FOR IMMEDIATE RELEASE
Contact: Patrick McCann (202) 224-2353
December 18, 2025
Cotton to Bondi: Investigate Whether Sensitive American Data at Risk of Access by CCP
Washington, D.C. — Senator Tom Cotton (R-Arkansas) today sent a letter to Attorney General Bondi urging an investigation into whether the data from Airwallex is being accessed by the Chinese Communist Party. Airwallex is a cross-border payments platform that processes highly sensitive U.S. data for major American companies.
In part, Senator Cotton wrote:
“I respectfully request that the Department open a full investigation into whether Airwallex data is being accessed by the Chinese Communist Party.”
Full text of the letter may be found here and below.
December 18, 2025
The Honorable Pam Bondi
Attorney General
U.S. Department of Justice
950 Pennsylvania Avenue, NW
Washington, DC 20530
Dear Attorney General Bondi:
I write concerning evidence that Airwallex, a cross-border payments platform with significant operations in mainland China and Hong Kong, is processing highly sensitive U.S. data for major American companies, potentially exposing this data to the Chinese Communist Party through legal compulsion under PRC intelligence laws. Airwallex operates as a U.S. money transmitter (NMLS #1928093) and powers payment, payroll, and reimbursement systems for Zip, Brex, Rippling, Deel, and Navan. Through these integrations, Airwallex processes data for OpenAI, Anthropic, Coinbase, and defense contractor Anduril Industries, including Social Security numbers, dates of birth, supplier payments, payroll information, and employee reimbursement accounts revealing travel patterns.
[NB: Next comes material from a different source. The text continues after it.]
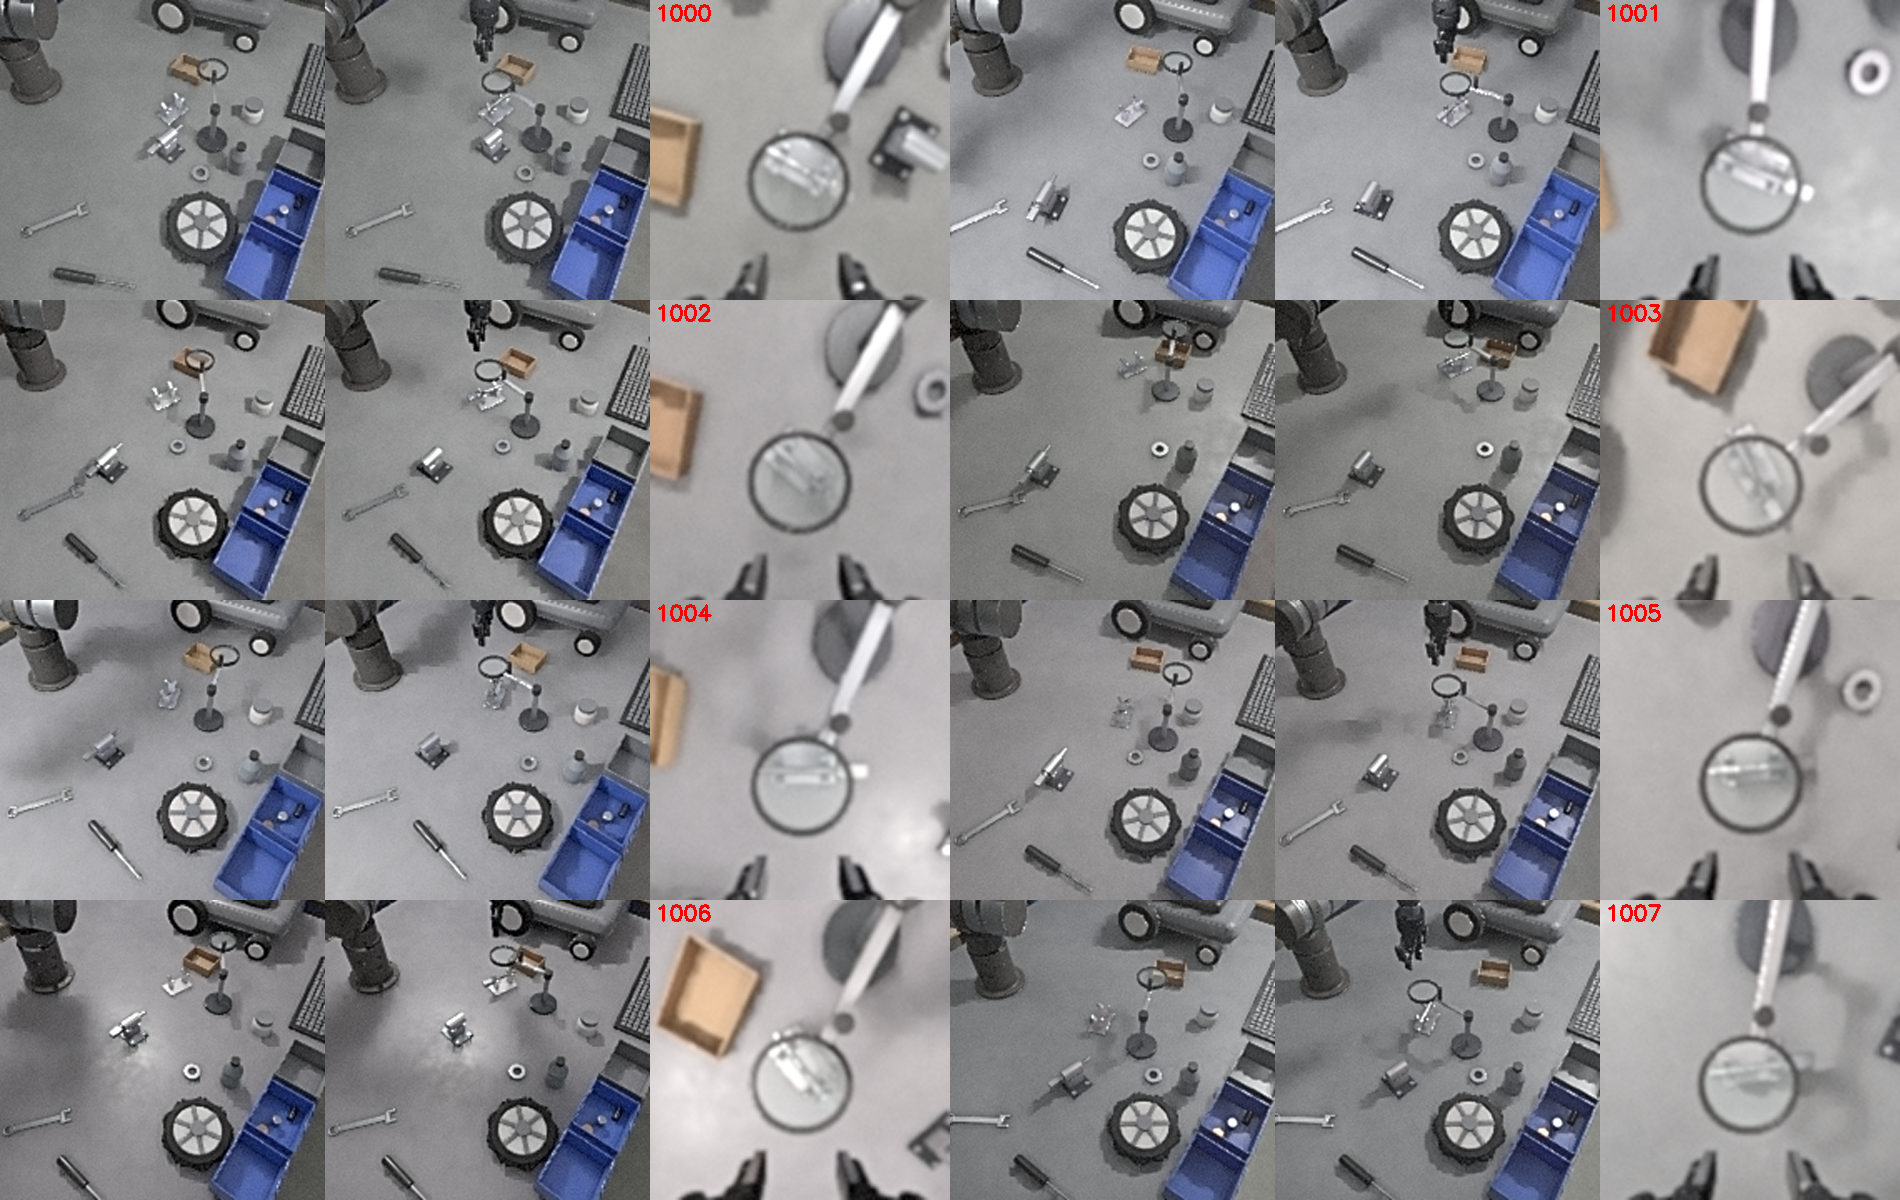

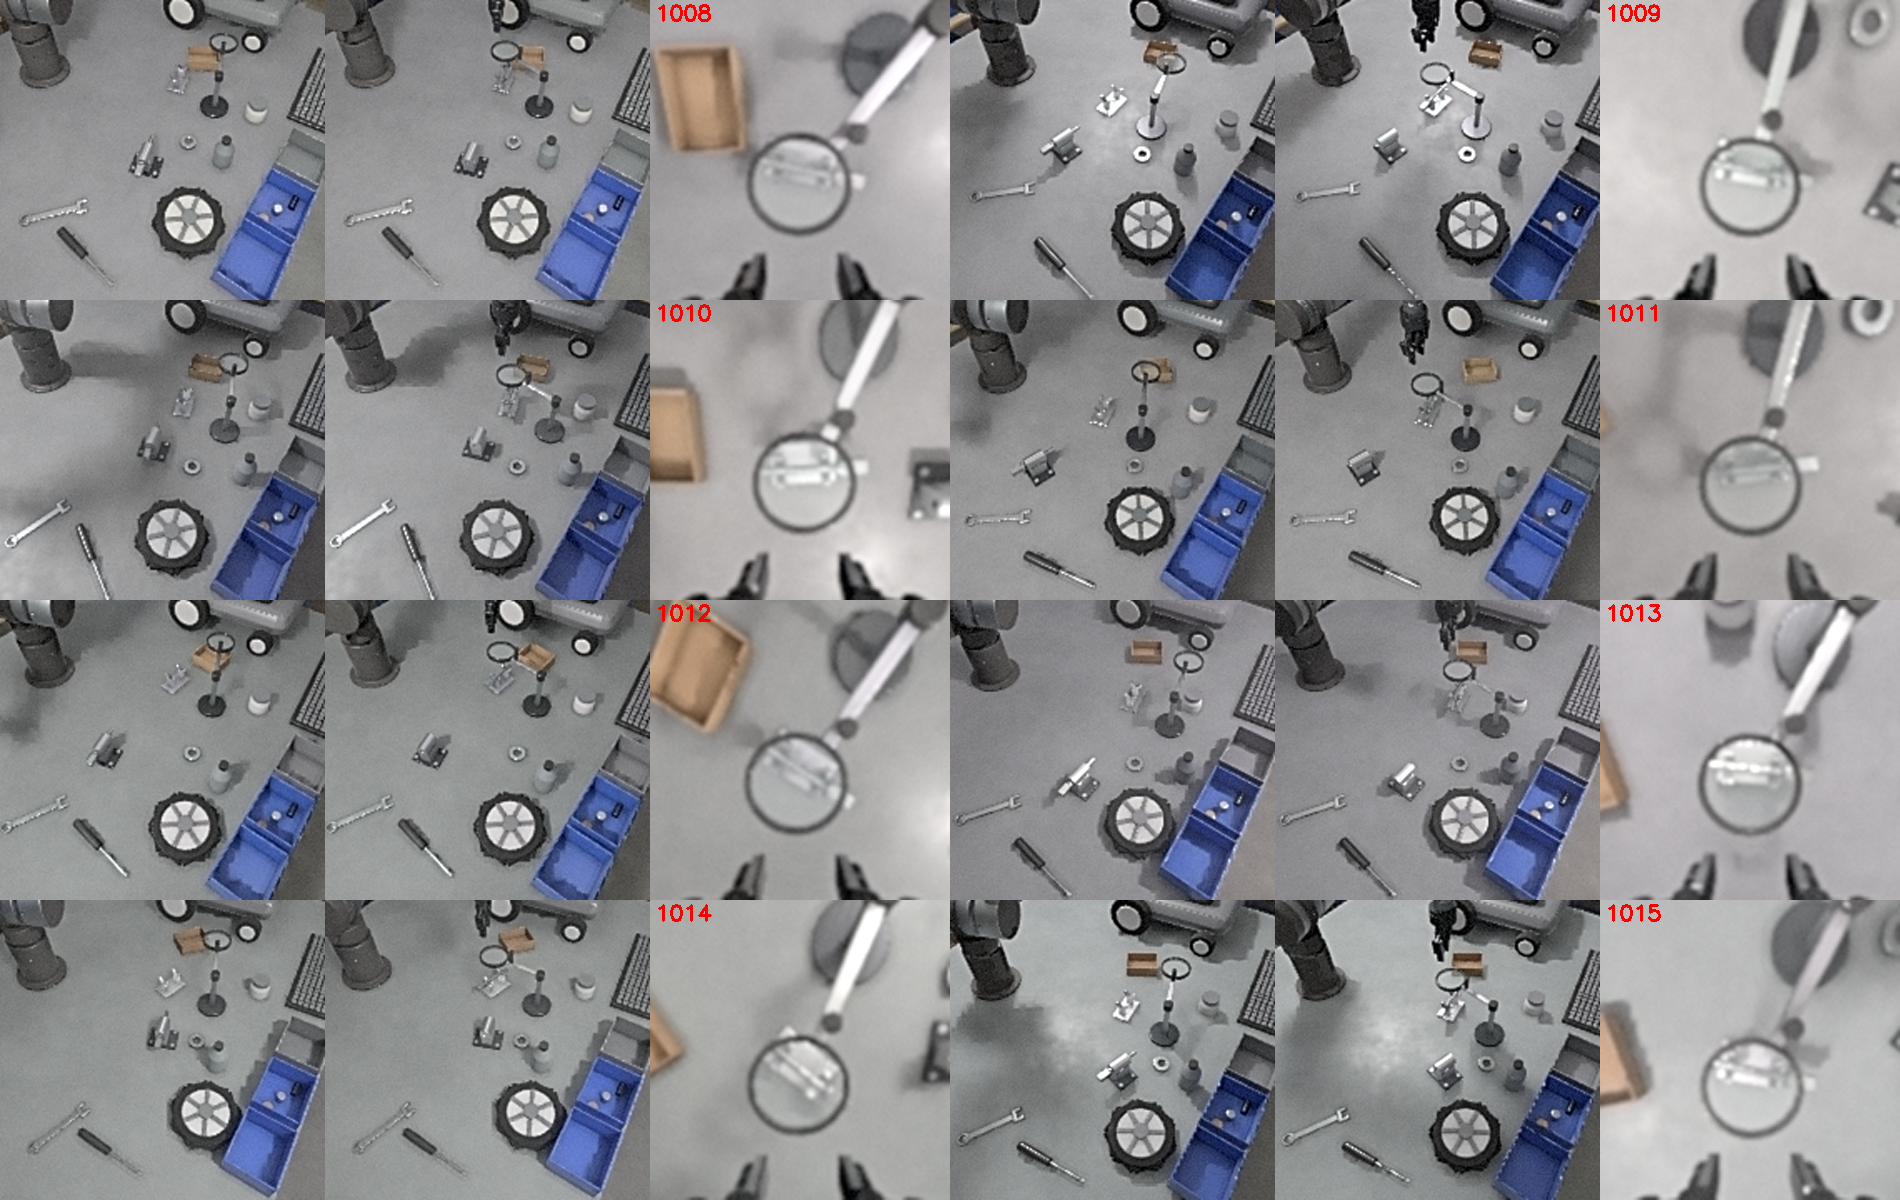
According to reporting, Briar Mercier, Airwallex's head of operations and strategy, raised alarms in 2023 about China-based staff pushing to access client KYC data including names, birth details, and identification numbers. These concerns were dismissed due to potential revenue loss despite acknowledging a compliance breach.1 Sources also reported that when Airwallex moved its headquarters to Singapore in 2023, the company had identified it was unable to quarantine customer data from China.2 Given that the PRC National Intelligence Law obligates all organizations and citizens under Chinese jurisdiction to support state intelligence work and keep such cooperation secret, Airwallex's mainland operations create material risk of Chinese government access to sensitive U.S. data.
This pattern is not unprecedented. Zoom admitted calls were routed through China despite security assurances,3 and TikTok's internal meetings revealed ByteDance employees repeatedly accessed U.S. user data.4 Airwallex makes similar assurances, yet internal warnings suggest internal pressures may be overriding security guarantees.
If Airwallex is releasing sensitive information, that would implicate Executive Order 14117, prohibiting transactions that provide bulk sensitive personal data to countries of concern, including China.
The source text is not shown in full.